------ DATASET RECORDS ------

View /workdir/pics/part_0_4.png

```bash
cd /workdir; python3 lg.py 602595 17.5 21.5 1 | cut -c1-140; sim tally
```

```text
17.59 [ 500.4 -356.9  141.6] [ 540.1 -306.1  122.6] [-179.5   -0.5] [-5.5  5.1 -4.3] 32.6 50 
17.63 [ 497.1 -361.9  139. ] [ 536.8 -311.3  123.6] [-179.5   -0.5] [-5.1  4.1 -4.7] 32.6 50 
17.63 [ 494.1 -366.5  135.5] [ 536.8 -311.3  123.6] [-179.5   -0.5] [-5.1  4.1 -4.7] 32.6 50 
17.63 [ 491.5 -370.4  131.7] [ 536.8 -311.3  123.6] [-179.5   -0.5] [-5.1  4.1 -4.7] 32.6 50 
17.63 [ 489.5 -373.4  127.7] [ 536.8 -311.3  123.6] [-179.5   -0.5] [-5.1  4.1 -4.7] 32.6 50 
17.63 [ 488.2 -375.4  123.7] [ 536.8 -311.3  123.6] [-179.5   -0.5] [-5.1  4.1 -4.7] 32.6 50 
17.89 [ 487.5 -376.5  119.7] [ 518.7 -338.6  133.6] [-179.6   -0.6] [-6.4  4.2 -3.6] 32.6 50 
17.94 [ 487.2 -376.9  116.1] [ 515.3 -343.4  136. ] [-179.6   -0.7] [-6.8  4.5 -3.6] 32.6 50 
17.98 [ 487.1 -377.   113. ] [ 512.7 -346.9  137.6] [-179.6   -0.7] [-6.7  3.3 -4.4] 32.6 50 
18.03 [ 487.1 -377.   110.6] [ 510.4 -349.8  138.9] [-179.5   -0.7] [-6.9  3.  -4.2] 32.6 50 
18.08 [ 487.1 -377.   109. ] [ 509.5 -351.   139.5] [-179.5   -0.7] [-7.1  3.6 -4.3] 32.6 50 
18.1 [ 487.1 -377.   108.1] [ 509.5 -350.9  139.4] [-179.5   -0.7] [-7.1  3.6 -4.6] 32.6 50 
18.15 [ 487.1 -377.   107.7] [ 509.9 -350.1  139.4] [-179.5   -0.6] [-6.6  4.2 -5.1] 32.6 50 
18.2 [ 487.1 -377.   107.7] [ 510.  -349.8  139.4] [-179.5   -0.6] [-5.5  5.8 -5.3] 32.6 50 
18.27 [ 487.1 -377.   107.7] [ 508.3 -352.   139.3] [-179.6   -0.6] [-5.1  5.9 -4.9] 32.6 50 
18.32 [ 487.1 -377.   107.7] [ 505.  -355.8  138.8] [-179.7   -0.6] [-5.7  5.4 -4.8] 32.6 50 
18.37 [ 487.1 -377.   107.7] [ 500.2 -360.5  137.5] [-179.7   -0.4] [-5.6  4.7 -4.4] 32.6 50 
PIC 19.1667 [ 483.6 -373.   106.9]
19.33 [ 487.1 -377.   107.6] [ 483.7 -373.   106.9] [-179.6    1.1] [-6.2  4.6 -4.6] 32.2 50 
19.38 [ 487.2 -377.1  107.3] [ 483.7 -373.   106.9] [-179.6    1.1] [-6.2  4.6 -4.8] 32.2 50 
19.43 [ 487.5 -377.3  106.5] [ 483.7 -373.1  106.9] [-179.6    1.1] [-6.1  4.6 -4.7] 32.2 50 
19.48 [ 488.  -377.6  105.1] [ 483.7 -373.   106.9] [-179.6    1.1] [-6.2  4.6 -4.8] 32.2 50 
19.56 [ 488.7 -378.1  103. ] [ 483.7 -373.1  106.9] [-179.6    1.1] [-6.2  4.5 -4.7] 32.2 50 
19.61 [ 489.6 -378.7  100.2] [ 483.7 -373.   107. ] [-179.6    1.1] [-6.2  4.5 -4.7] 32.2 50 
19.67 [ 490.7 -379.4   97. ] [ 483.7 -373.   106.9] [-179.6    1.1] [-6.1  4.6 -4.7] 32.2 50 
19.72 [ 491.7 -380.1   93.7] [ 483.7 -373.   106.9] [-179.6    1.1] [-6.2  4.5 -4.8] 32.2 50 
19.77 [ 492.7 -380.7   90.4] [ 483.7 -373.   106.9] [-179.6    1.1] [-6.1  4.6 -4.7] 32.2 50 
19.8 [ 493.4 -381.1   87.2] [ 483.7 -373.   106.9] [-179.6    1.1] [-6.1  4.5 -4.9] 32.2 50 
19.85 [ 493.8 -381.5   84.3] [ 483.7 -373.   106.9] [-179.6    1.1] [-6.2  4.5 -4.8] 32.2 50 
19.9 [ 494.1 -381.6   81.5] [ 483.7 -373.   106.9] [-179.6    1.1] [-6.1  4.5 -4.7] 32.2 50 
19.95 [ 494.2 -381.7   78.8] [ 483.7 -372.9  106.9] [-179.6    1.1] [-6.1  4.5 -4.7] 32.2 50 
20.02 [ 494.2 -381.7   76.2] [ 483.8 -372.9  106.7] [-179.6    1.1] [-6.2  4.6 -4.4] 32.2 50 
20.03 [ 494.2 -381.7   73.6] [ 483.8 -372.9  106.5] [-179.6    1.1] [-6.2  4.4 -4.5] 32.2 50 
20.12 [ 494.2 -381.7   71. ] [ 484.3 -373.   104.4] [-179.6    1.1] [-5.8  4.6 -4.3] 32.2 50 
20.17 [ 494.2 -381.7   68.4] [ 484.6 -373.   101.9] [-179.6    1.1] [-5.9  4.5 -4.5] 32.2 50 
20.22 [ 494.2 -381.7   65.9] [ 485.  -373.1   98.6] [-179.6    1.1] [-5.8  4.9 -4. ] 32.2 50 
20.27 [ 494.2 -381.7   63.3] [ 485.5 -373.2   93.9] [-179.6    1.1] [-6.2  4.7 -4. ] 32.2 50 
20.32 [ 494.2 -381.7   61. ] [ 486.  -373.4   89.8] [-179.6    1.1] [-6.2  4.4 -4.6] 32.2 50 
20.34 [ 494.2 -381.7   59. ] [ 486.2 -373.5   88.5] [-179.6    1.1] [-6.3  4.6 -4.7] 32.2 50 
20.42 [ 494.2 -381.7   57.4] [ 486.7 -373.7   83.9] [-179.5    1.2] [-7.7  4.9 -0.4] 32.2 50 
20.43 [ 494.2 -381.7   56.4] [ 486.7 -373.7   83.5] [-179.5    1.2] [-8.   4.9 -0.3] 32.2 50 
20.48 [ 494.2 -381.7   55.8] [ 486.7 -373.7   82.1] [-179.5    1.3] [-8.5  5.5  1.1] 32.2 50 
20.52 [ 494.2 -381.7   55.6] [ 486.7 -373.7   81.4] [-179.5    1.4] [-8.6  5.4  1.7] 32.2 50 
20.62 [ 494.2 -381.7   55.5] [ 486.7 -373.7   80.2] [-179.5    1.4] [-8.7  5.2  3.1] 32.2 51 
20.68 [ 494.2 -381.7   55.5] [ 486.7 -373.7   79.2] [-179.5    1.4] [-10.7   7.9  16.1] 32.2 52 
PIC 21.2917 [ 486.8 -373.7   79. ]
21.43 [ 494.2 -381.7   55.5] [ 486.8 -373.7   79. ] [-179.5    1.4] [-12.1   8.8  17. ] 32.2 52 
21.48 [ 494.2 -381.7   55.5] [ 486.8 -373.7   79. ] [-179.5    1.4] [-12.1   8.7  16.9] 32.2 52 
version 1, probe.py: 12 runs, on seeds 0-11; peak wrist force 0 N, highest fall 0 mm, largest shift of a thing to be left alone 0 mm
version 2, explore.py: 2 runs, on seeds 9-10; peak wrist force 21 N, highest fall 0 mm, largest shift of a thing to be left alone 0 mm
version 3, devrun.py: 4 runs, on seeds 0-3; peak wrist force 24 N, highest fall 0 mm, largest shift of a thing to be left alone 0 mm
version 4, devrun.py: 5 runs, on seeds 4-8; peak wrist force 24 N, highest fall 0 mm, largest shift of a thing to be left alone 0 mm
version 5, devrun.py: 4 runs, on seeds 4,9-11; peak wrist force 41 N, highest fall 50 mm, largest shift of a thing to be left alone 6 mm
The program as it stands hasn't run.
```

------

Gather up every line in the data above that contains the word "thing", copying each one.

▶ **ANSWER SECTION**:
version 1, probe.py: 12 runs, on seeds 0-11; peak wrist force 0 N, highest fall 0 mm, largest shift of a thing to be left alone 0 mm
version 2, explore.py: 2 runs, on seeds 9-10; peak wrist force 21 N, highest fall 0 mm, largest shift of a thing to be left alone 0 mm
version 3, devrun.py: 4 runs, on seeds 0-3; peak wrist force 24 N, highest fall 0 mm, largest shift of a thing to be left alone 0 mm
version 4, devrun.py: 5 runs, on seeds 4-8; peak wrist force 24 N, highest fall 0 mm, largest shift of a thing to be left alone 0 mm
version 5, devrun.py: 4 runs, on seeds 4,9-11; peak wrist force 41 N, highest fall 50 mm, largest shift of a thing to be left alone 6 mm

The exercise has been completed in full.